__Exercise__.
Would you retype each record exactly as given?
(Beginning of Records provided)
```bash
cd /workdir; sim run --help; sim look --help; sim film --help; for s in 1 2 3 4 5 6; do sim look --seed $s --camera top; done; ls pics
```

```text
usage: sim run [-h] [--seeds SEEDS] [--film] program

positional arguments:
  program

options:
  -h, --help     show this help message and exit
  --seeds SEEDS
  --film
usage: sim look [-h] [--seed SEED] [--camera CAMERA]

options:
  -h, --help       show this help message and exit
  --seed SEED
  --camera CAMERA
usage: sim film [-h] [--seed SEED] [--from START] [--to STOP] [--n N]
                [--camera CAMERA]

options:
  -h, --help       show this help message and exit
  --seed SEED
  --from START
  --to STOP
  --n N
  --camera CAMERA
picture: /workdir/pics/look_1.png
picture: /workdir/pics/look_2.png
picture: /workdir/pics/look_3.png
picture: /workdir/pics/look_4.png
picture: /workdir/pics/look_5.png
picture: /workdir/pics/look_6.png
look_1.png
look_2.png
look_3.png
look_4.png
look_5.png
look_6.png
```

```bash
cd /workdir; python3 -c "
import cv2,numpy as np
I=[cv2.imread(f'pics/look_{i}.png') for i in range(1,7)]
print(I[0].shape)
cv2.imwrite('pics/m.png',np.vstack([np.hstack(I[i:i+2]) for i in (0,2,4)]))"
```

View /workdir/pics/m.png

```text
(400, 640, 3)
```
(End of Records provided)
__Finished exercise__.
```bash
cd /workdir; sim run --help; sim look --help; sim film --help; for s in 1 2 3 4 5 6; do sim look --seed $s --camera top; done; ls pics
```

```text
usage: sim run [-h] [--seeds SEEDS] [--film] program

positional arguments:
  program

options:
  -h, --help     show this help message and exit
  --seeds SEEDS
  --film
usage: sim look [-h] [--seed SEED] [--camera CAMERA]

options:
  -h, --help       show this help message and exit
  --seed SEED
  --camera CAMERA
usage: sim film [-h] [--seed SEED] [--from START] [--to STOP] [--n N]
                [--camera CAMERA]

options:
  -h, --help       show this help message and exit
  --seed SEED
  --from START
  --to STOP
  --n N
  --camera CAMERA
picture: /workdir/pics/look_1.png
picture: /workdir/pics/look_2.png
picture: /workdir/pics/look_3.png
picture: /workdir/pics/look_4.png
picture: /workdir/pics/look_5.png
picture: /workdir/pics/look_6.png
look_1.png
look_2.png
look_3.png
look_4.png
look_5.png
look_6.png
```

```bash
cd /workdir; python3 -c "
import cv2,numpy as np
I=[cv2.imread(f'pics/look_{i}.png') for i in range(1,7)]
print(I[0].shape)
cv2.imwrite('pics/m.png',np.vstack([np.hstack(I[i:i+2]) for i in (0,2,4)]))"
```

View /workdir/pics/m.png

```text
(400, 640, 3)
```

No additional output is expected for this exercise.